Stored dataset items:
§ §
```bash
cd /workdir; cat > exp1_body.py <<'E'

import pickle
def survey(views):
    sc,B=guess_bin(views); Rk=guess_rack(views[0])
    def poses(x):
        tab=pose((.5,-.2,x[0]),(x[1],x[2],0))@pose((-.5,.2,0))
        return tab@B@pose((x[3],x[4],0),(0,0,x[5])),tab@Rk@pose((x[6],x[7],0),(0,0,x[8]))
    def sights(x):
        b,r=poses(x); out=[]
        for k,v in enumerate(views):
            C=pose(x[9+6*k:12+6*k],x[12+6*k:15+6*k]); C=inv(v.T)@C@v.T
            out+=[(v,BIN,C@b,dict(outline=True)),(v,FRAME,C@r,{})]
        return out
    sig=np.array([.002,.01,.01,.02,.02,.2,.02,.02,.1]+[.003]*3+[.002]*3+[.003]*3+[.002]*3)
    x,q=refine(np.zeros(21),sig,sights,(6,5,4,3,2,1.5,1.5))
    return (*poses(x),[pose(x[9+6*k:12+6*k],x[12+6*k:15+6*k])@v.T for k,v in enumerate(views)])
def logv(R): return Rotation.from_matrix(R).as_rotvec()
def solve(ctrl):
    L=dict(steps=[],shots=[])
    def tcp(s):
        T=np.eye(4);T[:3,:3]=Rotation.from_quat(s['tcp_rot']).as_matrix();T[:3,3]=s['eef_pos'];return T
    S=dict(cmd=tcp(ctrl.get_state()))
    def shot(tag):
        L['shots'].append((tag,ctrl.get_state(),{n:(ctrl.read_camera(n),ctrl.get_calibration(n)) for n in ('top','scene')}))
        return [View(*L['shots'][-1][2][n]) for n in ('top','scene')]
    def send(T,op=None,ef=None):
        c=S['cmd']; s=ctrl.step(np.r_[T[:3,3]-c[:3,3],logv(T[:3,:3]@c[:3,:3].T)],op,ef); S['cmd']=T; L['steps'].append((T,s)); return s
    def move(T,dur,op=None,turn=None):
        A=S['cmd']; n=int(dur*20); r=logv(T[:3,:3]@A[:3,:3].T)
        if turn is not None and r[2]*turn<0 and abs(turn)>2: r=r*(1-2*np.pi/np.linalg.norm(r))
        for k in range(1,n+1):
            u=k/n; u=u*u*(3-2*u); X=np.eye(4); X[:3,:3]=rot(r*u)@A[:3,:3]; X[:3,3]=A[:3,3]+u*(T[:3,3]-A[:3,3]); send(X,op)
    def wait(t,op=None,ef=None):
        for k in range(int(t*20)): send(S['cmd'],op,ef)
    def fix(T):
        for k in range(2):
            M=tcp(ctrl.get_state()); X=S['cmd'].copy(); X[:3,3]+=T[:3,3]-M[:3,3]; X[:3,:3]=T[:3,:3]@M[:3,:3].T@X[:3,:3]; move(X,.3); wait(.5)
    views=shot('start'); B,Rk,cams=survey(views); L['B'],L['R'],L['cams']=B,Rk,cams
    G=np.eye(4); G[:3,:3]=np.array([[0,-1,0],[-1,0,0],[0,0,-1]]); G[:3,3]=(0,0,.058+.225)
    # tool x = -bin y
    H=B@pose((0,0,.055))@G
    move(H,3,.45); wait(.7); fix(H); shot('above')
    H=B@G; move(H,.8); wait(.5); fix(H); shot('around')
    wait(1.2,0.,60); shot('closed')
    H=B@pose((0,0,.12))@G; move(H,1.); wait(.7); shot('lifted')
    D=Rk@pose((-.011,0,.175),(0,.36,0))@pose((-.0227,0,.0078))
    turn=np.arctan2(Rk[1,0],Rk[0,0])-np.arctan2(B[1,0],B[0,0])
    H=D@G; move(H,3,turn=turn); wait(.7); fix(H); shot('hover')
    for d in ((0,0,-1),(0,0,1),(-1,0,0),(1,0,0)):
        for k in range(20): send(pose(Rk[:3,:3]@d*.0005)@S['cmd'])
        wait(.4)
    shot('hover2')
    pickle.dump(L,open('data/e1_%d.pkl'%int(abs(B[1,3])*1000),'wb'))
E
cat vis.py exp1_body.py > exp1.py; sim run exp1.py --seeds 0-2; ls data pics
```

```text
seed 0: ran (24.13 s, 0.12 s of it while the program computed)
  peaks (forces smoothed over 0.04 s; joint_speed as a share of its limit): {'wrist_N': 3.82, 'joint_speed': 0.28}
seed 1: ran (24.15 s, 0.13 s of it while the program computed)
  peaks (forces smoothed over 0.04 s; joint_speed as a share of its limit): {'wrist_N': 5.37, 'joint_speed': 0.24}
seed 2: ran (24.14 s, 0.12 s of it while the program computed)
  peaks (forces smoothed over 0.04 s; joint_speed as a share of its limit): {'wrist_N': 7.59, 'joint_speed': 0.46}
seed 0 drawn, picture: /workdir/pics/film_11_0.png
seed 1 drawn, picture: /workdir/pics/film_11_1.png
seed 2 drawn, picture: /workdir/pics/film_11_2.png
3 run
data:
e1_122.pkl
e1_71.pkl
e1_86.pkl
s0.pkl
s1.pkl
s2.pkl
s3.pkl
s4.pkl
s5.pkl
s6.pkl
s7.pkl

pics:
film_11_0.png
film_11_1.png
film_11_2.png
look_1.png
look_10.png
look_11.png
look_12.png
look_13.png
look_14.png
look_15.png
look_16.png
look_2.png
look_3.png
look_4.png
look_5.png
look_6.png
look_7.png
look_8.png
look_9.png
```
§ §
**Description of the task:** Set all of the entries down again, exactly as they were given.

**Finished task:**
```bash
cd /workdir; cat > exp1_body.py <<'E'

import pickle
def survey(views):
    sc,B=guess_bin(views); Rk=guess_rack(views[0])
    def poses(x):
        tab=pose((.5,-.2,x[0]),(x[1],x[2],0))@pose((-.5,.2,0))
        return tab@B@pose((x[3],x[4],0),(0,0,x[5])),tab@Rk@pose((x[6],x[7],0),(0,0,x[8]))
    def sights(x):
        b,r=poses(x); out=[]
        for k,v in enumerate(views):
            C=pose(x[9+6*k:12+6*k],x[12+6*k:15+6*k]); C=inv(v.T)@C@v.T
            out+=[(v,BIN,C@b,dict(outline=True)),(v,FRAME,C@r,{})]
        return out
    sig=np.array([.002,.01,.01,.02,.02,.2,.02,.02,.1]+[.003]*3+[.002]*3+[.003]*3+[.002]*3)
    x,q=refine(np.zeros(21),sig,sights,(6,5,4,3,2,1.5,1.5))
    return (*poses(x),[pose(x[9+6*k:12+6*k],x[12+6*k:15+6*k])@v.T for k,v in enumerate(views)])
def logv(R): return Rotation.from_matrix(R).as_rotvec()
def solve(ctrl):
    L=dict(steps=[],shots=[])
    def tcp(s):
        T=np.eye(4);T[:3,:3]=Rotation.from_quat(s['tcp_rot']).as_matrix();T[:3,3]=s['eef_pos'];return T
    S=dict(cmd=tcp(ctrl.get_state()))
    def shot(tag):
        L['shots'].append((tag,ctrl.get_state(),{n:(ctrl.read_camera(n),ctrl.get_calibration(n)) for n in ('top','scene')}))
        return [View(*L['shots'][-1][2][n]) for n in ('top','scene')]
    def send(T,op=None,ef=None):
        c=S['cmd']; s=ctrl.step(np.r_[T[:3,3]-c[:3,3],logv(T[:3,:3]@c[:3,:3].T)],op,ef); S['cmd']=T; L['steps'].append((T,s)); return s
    def move(T,dur,op=None,turn=None):
        A=S['cmd']; n=int(dur*20); r=logv(T[:3,:3]@A[:3,:3].T)
        if turn is not None and r[2]*turn<0 and abs(turn)>2: r=r*(1-2*np.pi/np.linalg.norm(r))
        for k in range(1,n+1):
            u=k/n; u=u*u*(3-2*u); X=np.eye(4); X[:3,:3]=rot(r*u)@A[:3,:3]; X[:3,3]=A[:3,3]+u*(T[:3,3]-A[:3,3]); send(X,op)
    def wait(t,op=None,ef=None):
        for k in range(int(t*20)): send(S['cmd'],op,ef)
    def fix(T):
        for k in range(2):
            M=tcp(ctrl.get_state()); X=S['cmd'].copy(); X[:3,3]+=T[:3,3]-M[:3,3]; X[:3,:3]=T[:3,:3]@M[:3,:3].T@X[:3,:3]; move(X,.3); wait(.5)
    views=shot('start'); B,Rk,cams=survey(views); L['B'],L['R'],L['cams']=B,Rk,cams
    G=np.eye(4); G[:3,:3]=np.array([[0,-1,0],[-1,0,0],[0,0,-1]]); G[:3,3]=(0,0,.058+.225)
    # tool x = -bin y
    H=B@pose((0,0,.055))@G
    move(H,3,.45); wait(.7); fix(H); shot('above')
    H=B@G; move(H,.8); wait(.5); fix(H); shot('around')
    wait(1.2,0.,60); shot('closed')
    H=B@pose((0,0,.12))@G; move(H,1.); wait(.7); shot('lifted')
    D=Rk@pose((-.011,0,.175),(0,.36,0))@pose((-.0227,0,.0078))
    turn=np.arctan2(Rk[1,0],Rk[0,0])-np.arctan2(B[1,0],B[0,0])
    H=D@G; move(H,3,turn=turn); wait(.7); fix(H); shot('hover')
    for d in ((0,0,-1),(0,0,1),(-1,0,0),(1,0,0)):
        for k in range(20): send(pose(Rk[:3,:3]@d*.0005)@S['cmd'])
        wait(.4)
    shot('hover2')
    pickle.dump(L,open('data/e1_%d.pkl'%int(abs(B[1,3])*1000),'wb'))
E
cat vis.py exp1_body.py > exp1.py; sim run exp1.py --seeds 0-2; ls data pics
```

```text
seed 0: ran (24.13 s, 0.12 s of it while the program computed)
  peaks (forces smoothed over 0.04 s; joint_speed as a share of its limit): {'wrist_N': 3.82, 'joint_speed': 0.28}
seed 1: ran (24.15 s, 0.13 s of it while the program computed)
  peaks (forces smoothed over 0.04 s; joint_speed as a share of its limit): {'wrist_N': 5.37, 'joint_speed': 0.24}
seed 2: ran (24.14 s, 0.12 s of it while the program computed)
  peaks (forces smoothed over 0.04 s; joint_speed as a share of its limit): {'wrist_N': 7.59, 'joint_speed': 0.46}
seed 0 drawn, picture: /workdir/pics/film_11_0.png
seed 1 drawn, picture: /workdir/pics/film_11_1.png
seed 2 drawn, picture: /workdir/pics/film_11_2.png
3 run
data:
e1_122.pkl
e1_71.pkl
e1_86.pkl
s0.pkl
s1.pkl
s2.pkl
s3.pkl
s4.pkl
s5.pkl
s6.pkl
s7.pkl

pics:
film_11_0.png
film_11_1.png
film_11_2.png
look_1.png
look_10.png
look_11.png
look_12.png
look_13.png
look_14.png
look_15.png
look_16.png
look_2.png
look_3.png
look_4.png
look_5.png
look_6.png
look_7.png
look_8.png
look_9.png
```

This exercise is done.